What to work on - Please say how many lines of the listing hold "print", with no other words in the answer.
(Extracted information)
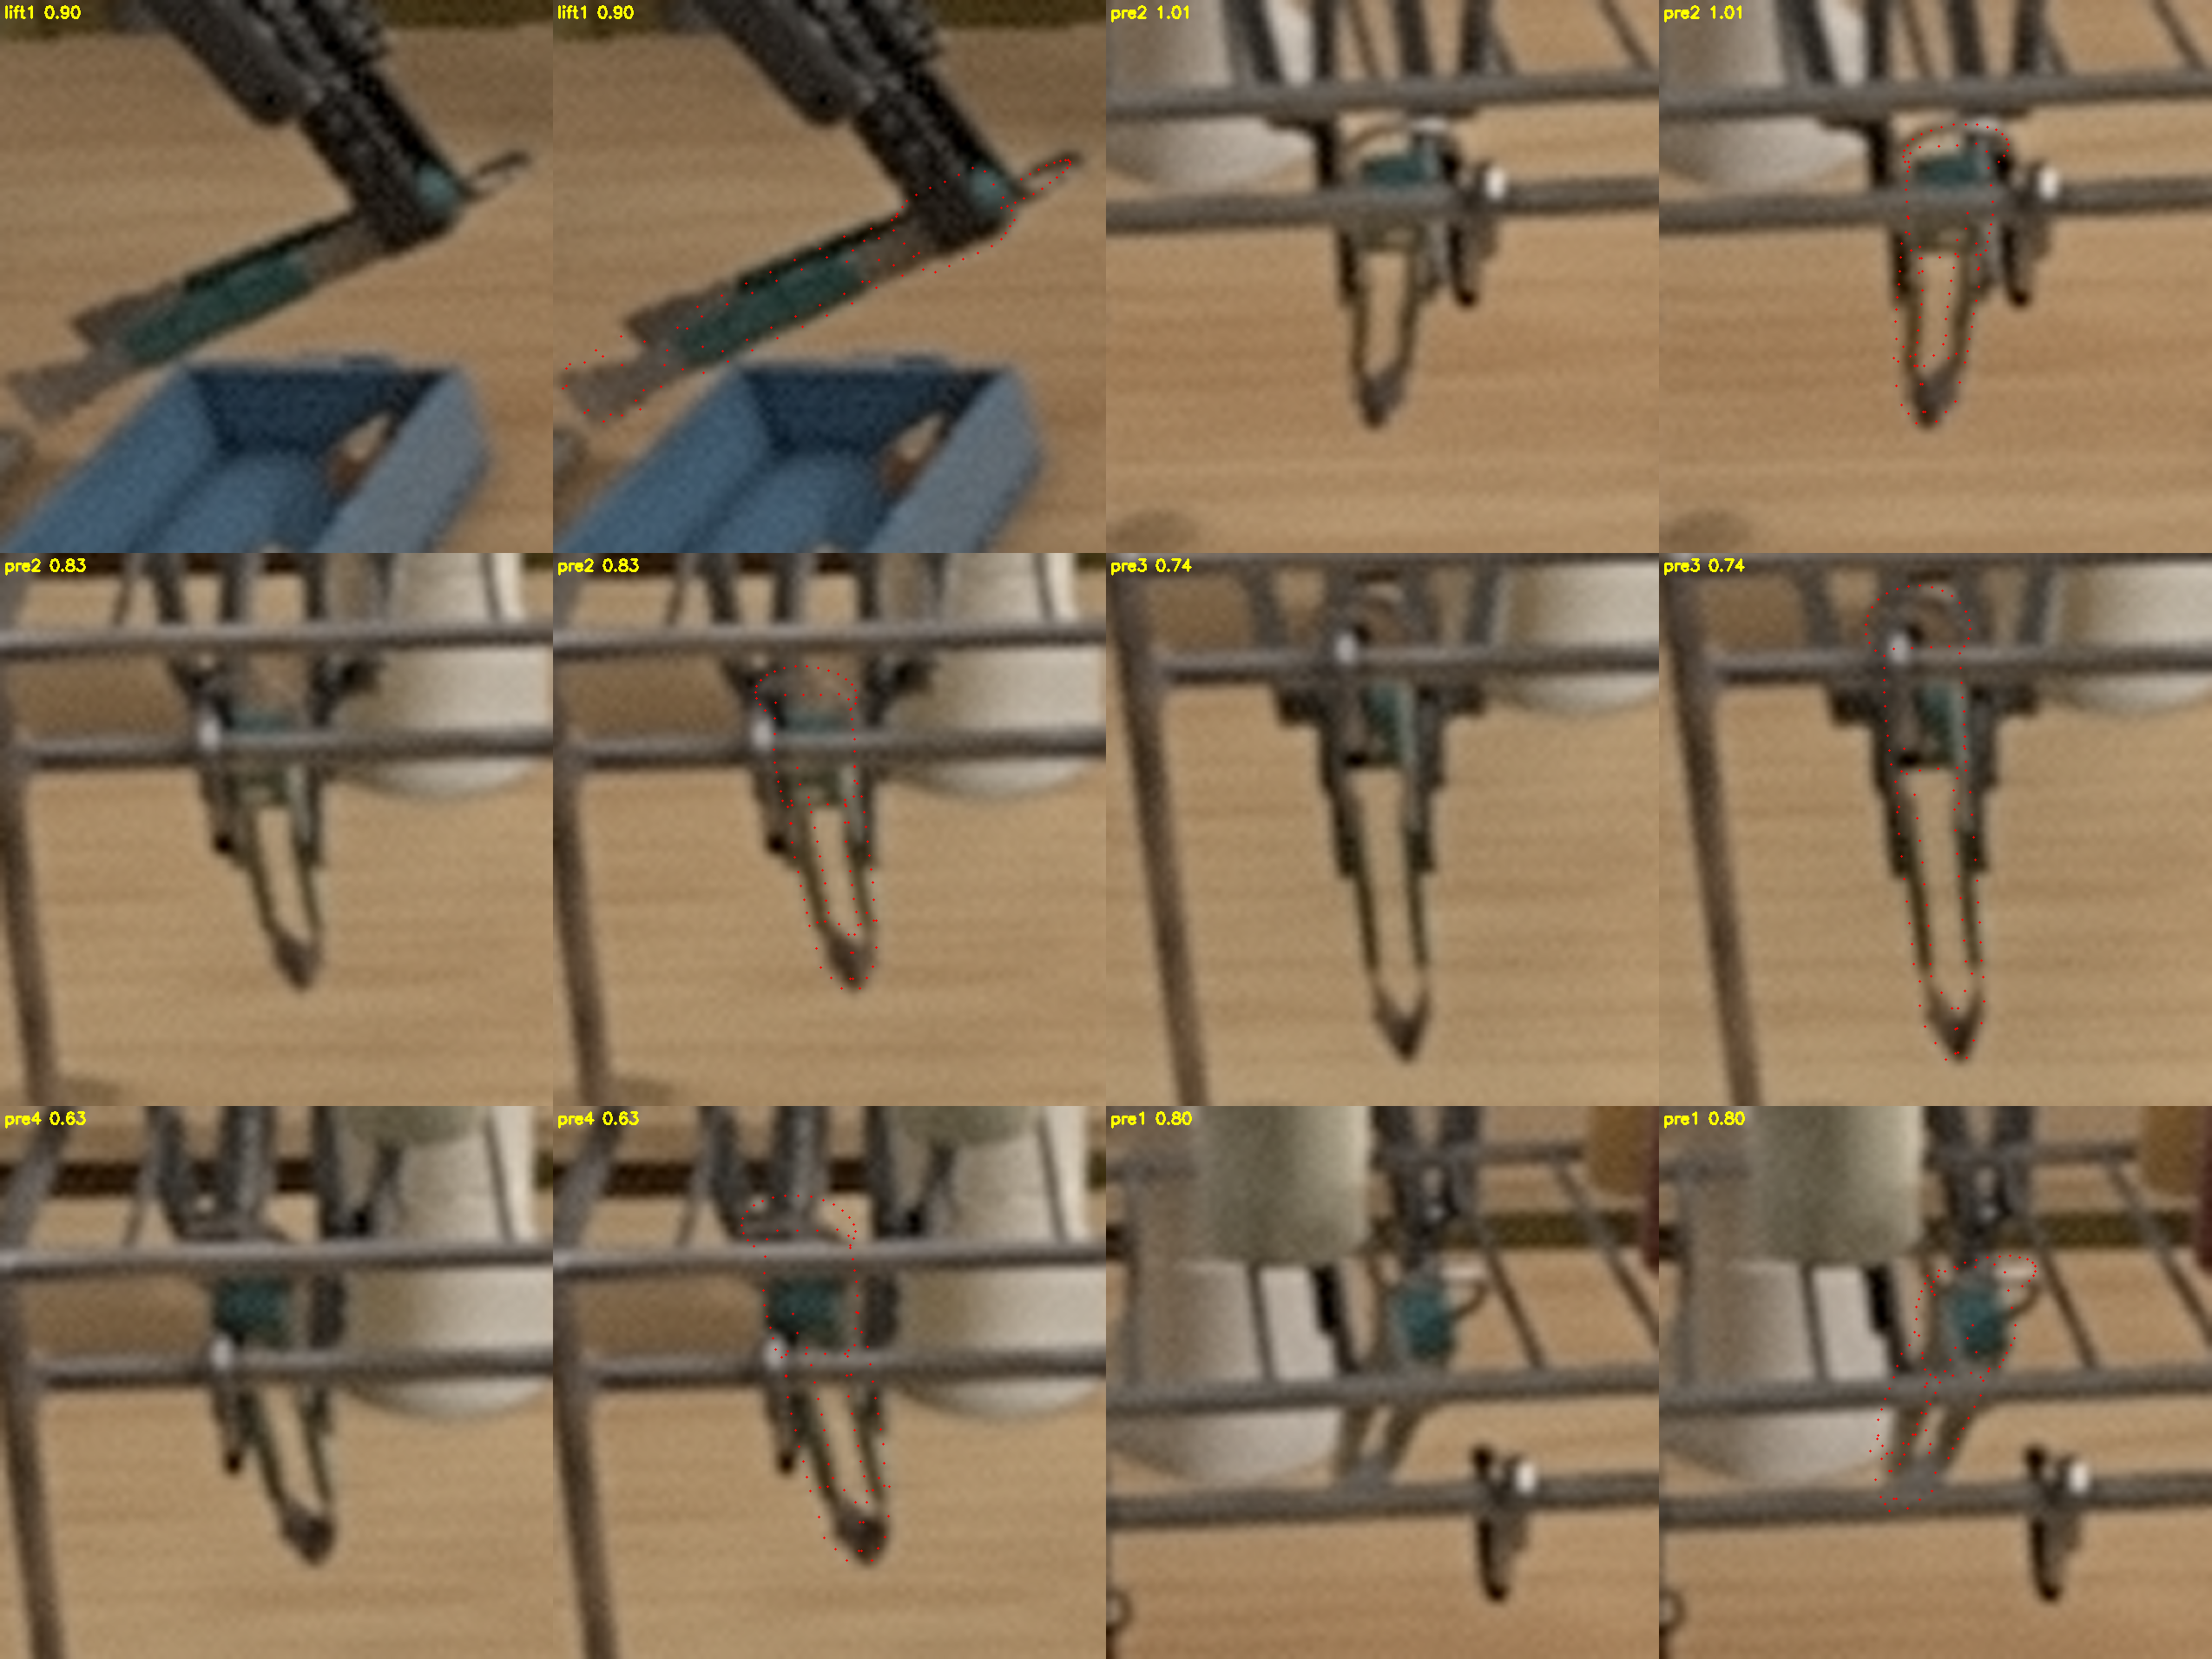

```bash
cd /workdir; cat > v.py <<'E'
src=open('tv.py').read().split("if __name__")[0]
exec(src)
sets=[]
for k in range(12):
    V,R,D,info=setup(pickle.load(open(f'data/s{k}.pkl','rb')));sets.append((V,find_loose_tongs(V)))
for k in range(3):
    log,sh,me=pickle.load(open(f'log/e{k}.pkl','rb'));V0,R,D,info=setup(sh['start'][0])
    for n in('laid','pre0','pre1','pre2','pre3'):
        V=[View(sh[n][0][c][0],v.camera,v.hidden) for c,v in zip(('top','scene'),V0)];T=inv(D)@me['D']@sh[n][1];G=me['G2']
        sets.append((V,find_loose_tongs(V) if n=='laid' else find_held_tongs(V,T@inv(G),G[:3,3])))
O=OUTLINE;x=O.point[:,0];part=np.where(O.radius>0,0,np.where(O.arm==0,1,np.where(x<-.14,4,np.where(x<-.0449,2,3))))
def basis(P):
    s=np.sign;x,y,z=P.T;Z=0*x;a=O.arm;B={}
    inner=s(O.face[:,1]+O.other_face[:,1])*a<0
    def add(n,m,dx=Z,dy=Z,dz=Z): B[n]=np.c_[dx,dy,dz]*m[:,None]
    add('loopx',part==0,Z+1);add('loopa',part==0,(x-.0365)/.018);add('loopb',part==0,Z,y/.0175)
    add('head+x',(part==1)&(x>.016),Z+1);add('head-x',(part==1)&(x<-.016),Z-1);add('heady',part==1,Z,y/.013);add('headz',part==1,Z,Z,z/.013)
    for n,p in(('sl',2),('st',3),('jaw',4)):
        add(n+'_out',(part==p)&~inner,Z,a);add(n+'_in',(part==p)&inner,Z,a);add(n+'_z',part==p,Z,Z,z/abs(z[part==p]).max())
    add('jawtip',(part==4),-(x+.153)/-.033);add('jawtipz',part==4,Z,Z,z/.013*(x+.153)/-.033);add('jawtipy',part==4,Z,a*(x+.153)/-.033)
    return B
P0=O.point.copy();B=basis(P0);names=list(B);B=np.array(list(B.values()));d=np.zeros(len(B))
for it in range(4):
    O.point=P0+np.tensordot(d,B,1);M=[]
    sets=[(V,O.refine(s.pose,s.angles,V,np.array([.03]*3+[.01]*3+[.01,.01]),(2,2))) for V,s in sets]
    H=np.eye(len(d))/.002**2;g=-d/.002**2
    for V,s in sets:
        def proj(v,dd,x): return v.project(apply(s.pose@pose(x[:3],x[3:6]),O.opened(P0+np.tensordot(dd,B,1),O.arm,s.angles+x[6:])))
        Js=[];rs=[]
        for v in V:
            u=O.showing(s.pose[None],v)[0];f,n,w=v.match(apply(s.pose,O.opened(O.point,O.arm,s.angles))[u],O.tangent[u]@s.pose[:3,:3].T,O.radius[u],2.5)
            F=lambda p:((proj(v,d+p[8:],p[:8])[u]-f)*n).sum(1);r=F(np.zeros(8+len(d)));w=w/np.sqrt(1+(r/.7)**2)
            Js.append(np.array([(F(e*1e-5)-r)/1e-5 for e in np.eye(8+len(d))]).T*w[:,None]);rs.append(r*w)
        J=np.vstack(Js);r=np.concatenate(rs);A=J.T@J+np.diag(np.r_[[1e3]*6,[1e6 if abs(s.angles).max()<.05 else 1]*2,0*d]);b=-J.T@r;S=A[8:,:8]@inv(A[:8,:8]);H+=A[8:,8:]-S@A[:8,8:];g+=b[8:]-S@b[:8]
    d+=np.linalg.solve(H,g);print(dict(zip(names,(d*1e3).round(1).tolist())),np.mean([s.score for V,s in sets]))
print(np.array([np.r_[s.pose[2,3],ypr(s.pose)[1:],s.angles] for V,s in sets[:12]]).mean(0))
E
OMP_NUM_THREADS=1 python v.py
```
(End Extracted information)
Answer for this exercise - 2